When they went down, down to where she'd been torn, she fought like an animal. Teeth, nails, with the howling screams of a wounded animal.
That's when the nurse had cried. A tear sliding down her cheek as she helped hold her down until the calmer in the pressure syringe could be administered.
What's your name?the cop had asked her when she'd drifted back.Where do you live? Who hurt you?
She didn't know. She didn't want to know. She closed her eyes and tried to go away again.
Sometimes the drugs let her slip under. But if they took her too deep the air was cold, cold, cold and smeared dirty red. She was afraid, more afraid down there than of the strangers with their quiet questions.
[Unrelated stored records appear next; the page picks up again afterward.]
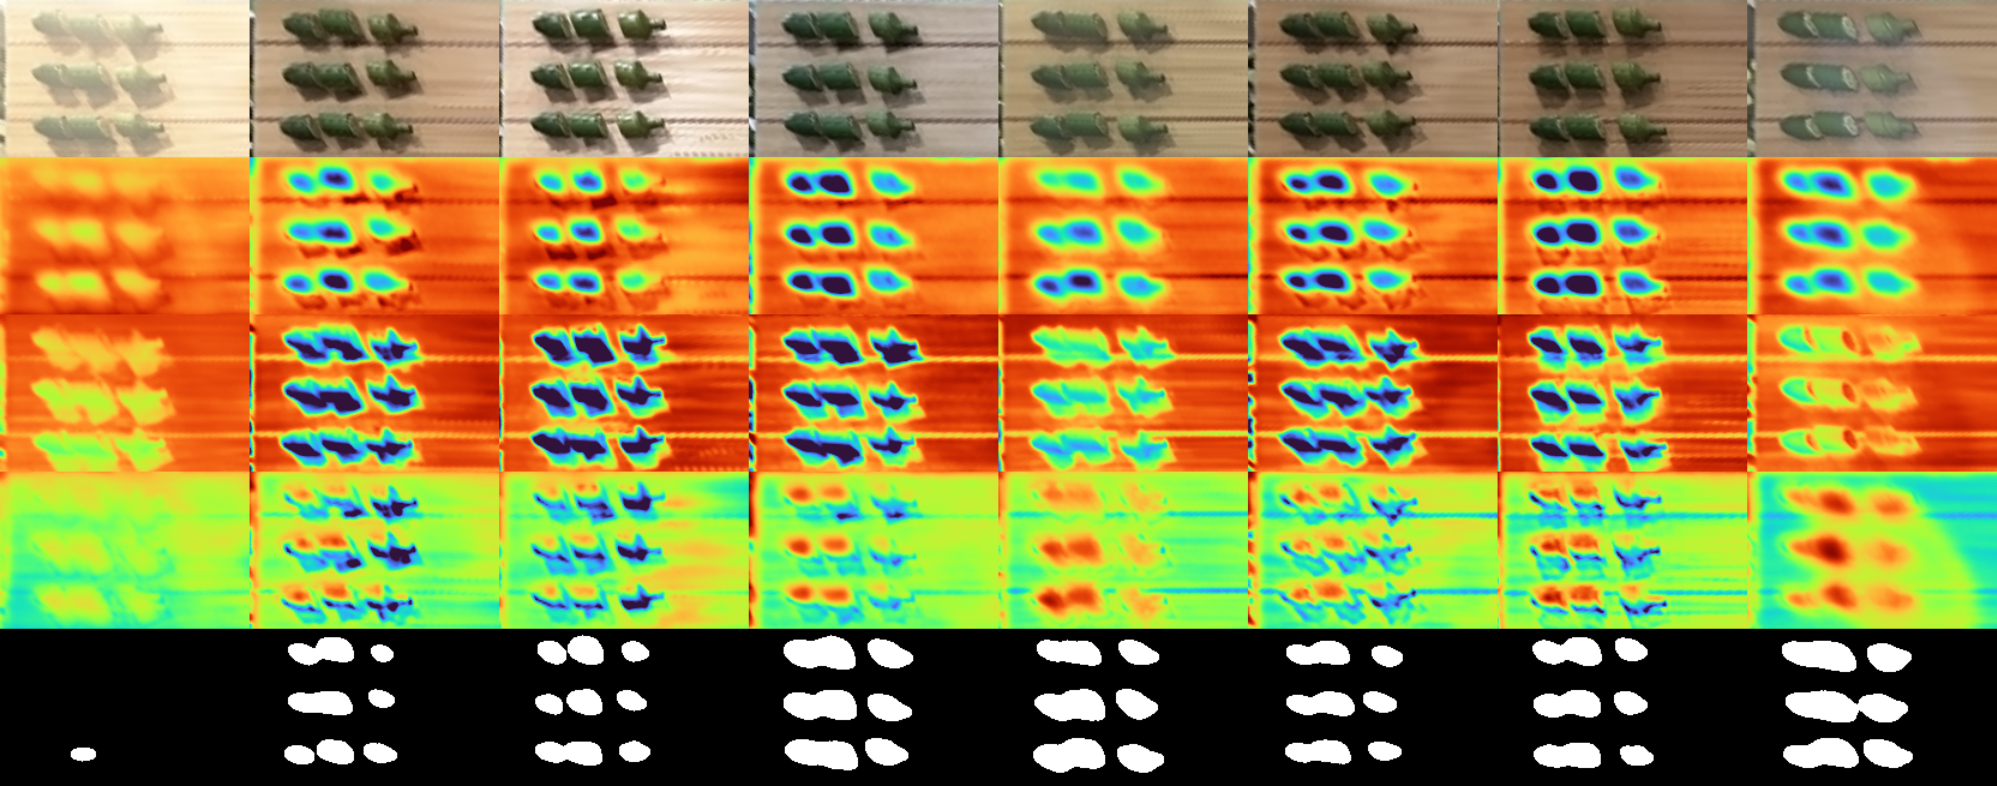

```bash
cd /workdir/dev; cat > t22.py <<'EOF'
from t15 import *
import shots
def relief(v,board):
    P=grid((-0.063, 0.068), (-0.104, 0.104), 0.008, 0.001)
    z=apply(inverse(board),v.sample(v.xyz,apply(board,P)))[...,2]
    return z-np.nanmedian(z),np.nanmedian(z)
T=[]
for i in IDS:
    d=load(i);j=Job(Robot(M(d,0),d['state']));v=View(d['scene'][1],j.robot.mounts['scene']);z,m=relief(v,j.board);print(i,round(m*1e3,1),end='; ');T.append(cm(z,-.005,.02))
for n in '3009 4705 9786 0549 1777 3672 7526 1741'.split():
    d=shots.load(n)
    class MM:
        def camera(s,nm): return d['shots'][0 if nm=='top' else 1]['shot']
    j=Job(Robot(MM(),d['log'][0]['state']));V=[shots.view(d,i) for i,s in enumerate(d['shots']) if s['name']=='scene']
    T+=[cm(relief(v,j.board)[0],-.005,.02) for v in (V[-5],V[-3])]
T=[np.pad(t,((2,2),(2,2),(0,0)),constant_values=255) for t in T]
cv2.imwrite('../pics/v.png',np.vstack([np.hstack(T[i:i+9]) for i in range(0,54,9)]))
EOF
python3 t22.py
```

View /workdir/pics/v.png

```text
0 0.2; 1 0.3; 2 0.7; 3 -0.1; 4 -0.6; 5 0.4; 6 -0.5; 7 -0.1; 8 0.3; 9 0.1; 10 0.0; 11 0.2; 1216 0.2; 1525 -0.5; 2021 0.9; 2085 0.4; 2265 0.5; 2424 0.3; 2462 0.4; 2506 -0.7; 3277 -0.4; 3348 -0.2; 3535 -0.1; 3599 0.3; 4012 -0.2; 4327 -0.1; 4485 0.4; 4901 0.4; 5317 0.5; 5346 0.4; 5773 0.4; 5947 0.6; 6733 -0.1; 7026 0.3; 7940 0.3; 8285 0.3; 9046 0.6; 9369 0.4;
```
Sometimes, when she was in that cold place, someone was with her. Candy breath and fingers that skittered over her skin like the roaches that skittered across the floor when the lights came on.
When those fingers were on her, even the drug couldn't stop her screams.
They thought she couldn't hear them, couldn't understand when they spoke in their hushed murmurs.
Beaten, raped. Long-term sexual and physical abuse. Suffering from malnutrition, dehydration, severe physical and emotional trauma.
She's lucky to have survived.
Bastard who did this ought to be cut into little pieces.
One more victim. World's full of them.
No identity records. We're calling her Eve. Eve Dallas.
She woke with a jolt when the car stopped, stared blankly at the dark stone of the house, the glow of lights against the glass.
Her hands were shaking.
Fatigue, she told herself. Just fatigue. If she related to Moniqua Cline, it was only natural. One more tool, she thought as she climbed out of the car, in the investigation.
She knew who she was now. She'd become Eve Dallas, and it was more than a name the system had labeled her with. Who she'd been before, what had come before, couldn't be changed.
If that broken, frightened child still lived inside her, that was okay.
They'd both survived.
She dragged herself upstairs, stripping off her jacket, releasing her weapon harness. Stumbling and peeling off her clothes as she headed for the bed. She tumbled in, curling under warm, smooth sheets and willing the voices that still echoed in her head to quiet.